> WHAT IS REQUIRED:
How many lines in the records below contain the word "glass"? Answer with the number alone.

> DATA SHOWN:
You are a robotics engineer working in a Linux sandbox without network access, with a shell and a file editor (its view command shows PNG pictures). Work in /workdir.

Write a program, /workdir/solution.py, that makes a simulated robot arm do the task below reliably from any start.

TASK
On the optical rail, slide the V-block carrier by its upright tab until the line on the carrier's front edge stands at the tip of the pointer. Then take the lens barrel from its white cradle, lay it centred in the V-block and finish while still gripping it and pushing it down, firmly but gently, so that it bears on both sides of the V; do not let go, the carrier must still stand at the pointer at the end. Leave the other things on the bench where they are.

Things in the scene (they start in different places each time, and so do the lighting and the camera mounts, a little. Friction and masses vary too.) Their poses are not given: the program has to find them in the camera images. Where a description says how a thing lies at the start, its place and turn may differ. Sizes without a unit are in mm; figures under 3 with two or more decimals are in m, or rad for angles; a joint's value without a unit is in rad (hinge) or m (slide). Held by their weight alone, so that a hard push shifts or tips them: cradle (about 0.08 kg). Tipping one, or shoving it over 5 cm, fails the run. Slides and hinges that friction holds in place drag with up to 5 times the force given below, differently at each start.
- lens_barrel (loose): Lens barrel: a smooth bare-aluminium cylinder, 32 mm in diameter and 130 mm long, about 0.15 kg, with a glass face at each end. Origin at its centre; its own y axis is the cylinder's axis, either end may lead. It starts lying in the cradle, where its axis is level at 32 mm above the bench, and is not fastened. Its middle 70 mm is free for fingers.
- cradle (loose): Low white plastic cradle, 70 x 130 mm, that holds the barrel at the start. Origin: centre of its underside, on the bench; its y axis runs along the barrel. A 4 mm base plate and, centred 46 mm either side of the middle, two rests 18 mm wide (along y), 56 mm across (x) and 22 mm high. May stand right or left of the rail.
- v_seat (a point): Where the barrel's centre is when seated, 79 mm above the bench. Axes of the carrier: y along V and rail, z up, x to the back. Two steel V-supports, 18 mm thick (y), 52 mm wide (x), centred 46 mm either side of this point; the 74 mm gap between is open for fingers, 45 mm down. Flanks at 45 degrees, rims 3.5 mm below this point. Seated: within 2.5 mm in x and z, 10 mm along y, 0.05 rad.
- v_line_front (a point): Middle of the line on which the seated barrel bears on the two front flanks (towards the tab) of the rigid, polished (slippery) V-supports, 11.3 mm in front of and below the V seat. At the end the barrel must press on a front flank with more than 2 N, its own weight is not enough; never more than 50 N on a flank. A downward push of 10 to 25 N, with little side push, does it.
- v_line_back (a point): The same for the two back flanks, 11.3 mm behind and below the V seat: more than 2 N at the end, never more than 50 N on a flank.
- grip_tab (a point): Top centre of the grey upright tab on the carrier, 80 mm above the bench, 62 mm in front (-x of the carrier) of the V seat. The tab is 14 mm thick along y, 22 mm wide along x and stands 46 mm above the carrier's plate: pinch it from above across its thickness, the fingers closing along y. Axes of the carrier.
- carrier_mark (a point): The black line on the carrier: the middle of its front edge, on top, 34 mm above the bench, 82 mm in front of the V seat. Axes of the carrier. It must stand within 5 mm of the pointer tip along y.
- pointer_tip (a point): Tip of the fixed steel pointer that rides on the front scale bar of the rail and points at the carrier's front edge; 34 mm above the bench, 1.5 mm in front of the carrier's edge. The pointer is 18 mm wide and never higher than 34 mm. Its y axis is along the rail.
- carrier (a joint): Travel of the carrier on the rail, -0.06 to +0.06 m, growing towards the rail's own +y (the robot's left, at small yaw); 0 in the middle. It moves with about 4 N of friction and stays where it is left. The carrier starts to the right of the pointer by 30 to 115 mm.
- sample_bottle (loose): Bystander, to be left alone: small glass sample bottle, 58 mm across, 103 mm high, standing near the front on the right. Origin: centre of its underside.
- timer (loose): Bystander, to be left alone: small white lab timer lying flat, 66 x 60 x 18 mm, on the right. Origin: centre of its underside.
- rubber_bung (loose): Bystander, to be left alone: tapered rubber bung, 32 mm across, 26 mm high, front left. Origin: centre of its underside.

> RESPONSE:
2